Many years ago now, when I was in my mid-twenties, I had a passion job. I was the religious outreach director for the Arkansas Coalition to Abolish the Death Penalty. I've talked some about that before. It was me, an Episcopalian, a young Jewish guy who was our executive director and the legal force behind the work, and then a whole bunch of really salty and hard-edged Roman Catholic nuns who kept us focused on what we were doing. But that job, in as much as I loved it, didn't pay very much. So I was a barista at Starbucks at the same time. It got me insurance, it paid the bills. And I happened to befriend one of my co-workers. I have to admit, I actually don't even remember his name. It was the kind of thing that I would go and do for a few hours, then go home and focus on the place that really brought me nourishment and fulfillment.

So all of that period of life ends. Julie and I move out here. We start graduate work. And sometime after we had moved out here, we went back to Arkansas for a friend's wedding. And during the reception, this same young man came up to me. I had really not even paid attention and had kind of forgotten him. I didn't recognize him when he addressed me. And apparently, in those conversations and talks that we had, in that little side gig I had at Starbucks, I profoundly impacted him. He had decided to go back to college and finish his degree. He had gone on and really focused on the things that were valuable and meaningful in his life. And he profusely thanked me for the ways in which our time together had helped him see the clarity of what he was called to do.

I was floored. I hadn't given him a second thought. It had been a totally unintentional and inconsequential experience for me. And yet, I had very much impacted and shaped his life. And I think in some ways we can very much be that same kind of presence in the world around us. Sometimes we are the Anna and Joaquins, the silent, sometimes forgotten presences. That even in our humility and faithfulness and the work that we do, the work that may go unrecognized, nevertheless has an impact far beyond us, a goodness and grace that exudes out in waves far beyond what we are capable of seeing or imagining.

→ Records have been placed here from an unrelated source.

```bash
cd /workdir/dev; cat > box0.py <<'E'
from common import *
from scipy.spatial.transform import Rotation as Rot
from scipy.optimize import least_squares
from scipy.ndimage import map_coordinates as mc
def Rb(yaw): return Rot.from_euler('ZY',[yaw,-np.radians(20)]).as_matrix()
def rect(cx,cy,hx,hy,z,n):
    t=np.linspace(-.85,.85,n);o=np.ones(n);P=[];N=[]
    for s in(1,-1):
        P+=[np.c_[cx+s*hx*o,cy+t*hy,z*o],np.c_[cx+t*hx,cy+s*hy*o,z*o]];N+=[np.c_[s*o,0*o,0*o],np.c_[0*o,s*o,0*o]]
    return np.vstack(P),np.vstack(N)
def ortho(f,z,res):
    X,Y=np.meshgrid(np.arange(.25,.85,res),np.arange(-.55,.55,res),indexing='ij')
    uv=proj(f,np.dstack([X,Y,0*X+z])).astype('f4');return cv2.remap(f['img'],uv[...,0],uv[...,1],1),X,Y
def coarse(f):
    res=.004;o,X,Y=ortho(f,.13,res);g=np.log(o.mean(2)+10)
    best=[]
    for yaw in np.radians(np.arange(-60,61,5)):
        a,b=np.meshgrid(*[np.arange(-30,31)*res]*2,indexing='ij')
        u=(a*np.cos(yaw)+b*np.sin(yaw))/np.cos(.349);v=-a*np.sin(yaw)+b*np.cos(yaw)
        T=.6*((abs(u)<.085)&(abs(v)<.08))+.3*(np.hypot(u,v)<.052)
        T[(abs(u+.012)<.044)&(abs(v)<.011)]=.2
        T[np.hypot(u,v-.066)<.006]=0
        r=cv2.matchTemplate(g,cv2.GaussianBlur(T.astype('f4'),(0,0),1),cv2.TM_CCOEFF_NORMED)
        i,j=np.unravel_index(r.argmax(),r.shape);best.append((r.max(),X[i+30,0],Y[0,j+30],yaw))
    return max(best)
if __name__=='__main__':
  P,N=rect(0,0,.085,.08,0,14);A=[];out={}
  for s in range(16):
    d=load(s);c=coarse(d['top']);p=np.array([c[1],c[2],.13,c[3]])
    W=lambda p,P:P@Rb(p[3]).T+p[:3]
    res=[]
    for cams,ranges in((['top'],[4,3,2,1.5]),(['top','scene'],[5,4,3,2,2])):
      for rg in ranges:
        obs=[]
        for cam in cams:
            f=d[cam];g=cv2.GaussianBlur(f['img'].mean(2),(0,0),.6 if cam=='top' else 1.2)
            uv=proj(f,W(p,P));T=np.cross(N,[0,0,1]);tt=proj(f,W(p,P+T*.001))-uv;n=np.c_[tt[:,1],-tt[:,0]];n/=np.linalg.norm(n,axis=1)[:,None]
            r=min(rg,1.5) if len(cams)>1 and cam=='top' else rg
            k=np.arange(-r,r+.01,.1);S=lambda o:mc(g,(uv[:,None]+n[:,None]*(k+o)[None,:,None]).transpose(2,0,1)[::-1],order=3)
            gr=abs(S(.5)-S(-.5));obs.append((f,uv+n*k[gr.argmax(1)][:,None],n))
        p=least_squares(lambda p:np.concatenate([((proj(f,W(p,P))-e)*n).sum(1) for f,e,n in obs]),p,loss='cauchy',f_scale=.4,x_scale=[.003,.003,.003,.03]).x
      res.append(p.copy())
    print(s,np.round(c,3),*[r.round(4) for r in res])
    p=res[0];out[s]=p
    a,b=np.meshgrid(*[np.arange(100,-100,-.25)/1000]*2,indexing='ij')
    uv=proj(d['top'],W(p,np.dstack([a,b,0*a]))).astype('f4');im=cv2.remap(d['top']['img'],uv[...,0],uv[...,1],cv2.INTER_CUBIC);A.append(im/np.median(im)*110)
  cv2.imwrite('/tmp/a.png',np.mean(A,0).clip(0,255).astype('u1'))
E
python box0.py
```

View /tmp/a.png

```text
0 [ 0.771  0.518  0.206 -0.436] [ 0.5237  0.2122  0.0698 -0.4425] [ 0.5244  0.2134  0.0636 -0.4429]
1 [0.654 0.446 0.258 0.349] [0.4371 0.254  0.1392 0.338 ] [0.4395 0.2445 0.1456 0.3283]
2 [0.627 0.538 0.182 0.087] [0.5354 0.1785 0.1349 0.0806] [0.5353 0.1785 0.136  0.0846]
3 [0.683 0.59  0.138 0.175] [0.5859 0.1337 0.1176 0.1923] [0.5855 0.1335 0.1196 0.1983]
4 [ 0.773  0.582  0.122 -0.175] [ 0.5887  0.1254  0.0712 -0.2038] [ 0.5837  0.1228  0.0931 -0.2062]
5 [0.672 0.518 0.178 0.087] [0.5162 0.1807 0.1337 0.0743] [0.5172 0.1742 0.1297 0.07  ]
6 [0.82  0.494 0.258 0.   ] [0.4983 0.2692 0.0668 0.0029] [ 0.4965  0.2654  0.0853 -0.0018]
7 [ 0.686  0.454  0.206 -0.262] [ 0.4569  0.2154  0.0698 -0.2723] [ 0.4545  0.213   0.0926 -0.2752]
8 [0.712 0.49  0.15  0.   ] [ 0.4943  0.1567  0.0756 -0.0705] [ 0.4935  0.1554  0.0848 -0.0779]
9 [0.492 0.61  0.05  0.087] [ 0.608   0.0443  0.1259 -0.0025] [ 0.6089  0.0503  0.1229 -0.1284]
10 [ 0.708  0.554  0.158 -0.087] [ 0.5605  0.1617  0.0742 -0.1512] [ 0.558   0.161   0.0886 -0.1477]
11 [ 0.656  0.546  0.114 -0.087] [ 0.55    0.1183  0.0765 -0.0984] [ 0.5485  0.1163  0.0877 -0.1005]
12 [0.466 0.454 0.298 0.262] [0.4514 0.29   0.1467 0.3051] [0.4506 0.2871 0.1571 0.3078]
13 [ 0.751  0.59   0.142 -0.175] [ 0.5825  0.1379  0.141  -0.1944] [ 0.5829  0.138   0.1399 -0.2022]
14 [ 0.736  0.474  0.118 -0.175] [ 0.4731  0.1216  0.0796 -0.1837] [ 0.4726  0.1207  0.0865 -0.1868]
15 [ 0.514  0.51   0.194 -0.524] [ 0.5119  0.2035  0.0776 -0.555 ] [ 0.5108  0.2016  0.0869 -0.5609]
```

And so this morning as we celebrate their legacy, as we memorialize them and lift them up as the faithful servants that they were, may we glorify in the things that they show us through their daughter, our mother, the Blessed Virgin. But may we too take inspiration from their humility. See the places of impact that we can have, even if they're seemingly inconsequential or unnoticeable. May we have the faithfulness and humility to keep on doing what we are called to do. And recognize that in our witness, there may be ripples and effects that long outdate us, that go far beyond what we can even imagine. And may we have the charity of spirit, the fulsomeness of faith, to honor and respect that. And never more come back to the memory as the Blessed Virgin does of God's promises, remembering that even in dark times, even in uncertain times, he will be with us. His mercy will extend over us. And the promises he made to our ancestors remain the promises to us now and always. In the name of the Father and of the Son and of the Holy Spirit. Amen.